Com mais de 150 lojas espalhadas pelo interior paulista e três no sul de Minas Gerais, a perspectiva da Cybelar, que faturou algo entre R$ 750 milhões e R$ 800 milhões em 2014, é de abrir pelo menos mais dez lojas em 2015. E tudo isso a despeito do cenário econômico, da retração do varejo e do consumidor cauteloso e comprando menos - mas sempre dentro do esquema “não é preciso ir tão longe para o seu desejo de consumo ser atendido”, como propaga Ubirajara Pasquotto, o “Bira”, diretor geral e segunda geração à frente da rede.

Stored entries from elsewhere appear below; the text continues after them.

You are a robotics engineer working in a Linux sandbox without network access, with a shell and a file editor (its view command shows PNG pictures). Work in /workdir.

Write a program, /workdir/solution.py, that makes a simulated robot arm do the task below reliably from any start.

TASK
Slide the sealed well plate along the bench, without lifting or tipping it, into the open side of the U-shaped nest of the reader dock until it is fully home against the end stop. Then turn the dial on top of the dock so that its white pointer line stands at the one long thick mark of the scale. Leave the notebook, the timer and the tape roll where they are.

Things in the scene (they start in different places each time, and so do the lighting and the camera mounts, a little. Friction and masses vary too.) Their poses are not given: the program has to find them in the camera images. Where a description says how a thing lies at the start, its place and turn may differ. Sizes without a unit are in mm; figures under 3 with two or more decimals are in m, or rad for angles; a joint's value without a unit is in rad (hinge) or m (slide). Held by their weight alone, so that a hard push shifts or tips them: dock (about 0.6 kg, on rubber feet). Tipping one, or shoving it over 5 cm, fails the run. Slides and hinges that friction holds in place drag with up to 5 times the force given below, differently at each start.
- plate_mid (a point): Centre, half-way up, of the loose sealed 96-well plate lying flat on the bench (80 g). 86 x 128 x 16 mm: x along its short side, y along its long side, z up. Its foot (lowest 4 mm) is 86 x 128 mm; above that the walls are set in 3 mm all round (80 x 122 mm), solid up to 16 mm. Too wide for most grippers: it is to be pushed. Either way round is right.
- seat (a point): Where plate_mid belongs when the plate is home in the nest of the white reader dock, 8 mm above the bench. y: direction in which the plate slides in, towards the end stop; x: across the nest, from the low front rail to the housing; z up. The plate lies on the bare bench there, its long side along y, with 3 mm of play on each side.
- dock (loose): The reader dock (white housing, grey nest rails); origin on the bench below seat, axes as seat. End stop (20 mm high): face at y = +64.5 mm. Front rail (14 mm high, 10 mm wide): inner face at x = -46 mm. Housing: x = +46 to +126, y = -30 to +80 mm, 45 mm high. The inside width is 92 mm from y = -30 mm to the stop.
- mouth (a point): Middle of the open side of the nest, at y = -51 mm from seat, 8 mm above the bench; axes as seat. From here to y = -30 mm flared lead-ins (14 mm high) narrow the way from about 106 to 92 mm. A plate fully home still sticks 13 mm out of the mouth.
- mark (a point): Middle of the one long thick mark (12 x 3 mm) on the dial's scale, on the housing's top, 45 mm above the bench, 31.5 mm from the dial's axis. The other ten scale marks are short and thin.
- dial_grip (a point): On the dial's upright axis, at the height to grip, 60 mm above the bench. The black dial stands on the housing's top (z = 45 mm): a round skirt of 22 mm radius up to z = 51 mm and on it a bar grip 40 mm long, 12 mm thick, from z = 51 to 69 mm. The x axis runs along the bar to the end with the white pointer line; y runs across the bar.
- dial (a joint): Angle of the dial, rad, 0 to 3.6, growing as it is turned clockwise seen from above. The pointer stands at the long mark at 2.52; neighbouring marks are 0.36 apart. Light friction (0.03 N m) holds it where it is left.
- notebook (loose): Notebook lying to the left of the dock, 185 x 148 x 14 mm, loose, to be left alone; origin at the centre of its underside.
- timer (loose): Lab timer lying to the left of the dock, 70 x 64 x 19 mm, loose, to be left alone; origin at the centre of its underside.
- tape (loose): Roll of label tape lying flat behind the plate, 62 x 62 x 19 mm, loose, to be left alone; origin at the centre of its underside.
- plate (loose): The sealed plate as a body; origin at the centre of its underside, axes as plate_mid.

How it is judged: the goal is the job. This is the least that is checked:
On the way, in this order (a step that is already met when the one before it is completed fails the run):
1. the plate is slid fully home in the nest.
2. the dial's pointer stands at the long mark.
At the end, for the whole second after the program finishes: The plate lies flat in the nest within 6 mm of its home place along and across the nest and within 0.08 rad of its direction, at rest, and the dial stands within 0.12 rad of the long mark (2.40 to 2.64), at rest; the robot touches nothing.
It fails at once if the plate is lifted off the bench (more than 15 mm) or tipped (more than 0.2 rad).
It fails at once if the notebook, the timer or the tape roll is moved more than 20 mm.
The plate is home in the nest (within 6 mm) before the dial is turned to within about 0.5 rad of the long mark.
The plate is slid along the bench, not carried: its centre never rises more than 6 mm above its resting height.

Os números dão uma ideia dessa expansão no interior, onde a família Pasquotto vem aproveitando as oportunidades há quase 63 anos mesmo “sem nada muito planejado” no início, segundo Bira. Se a capital paulistana vem perdendo peso no PIB do Estado nos últimos anos pela debandada da indústria - de 35% para 30%, de acordo com o Instituto de Economia Gastão Vidigal (IEGV) da Associação Comercial de São Paulo (ACSP) - algumas RAs, como é o caso das 09 e 10, que abrangem Sorocaba e Vale do Paranapanema, mostram o contrário.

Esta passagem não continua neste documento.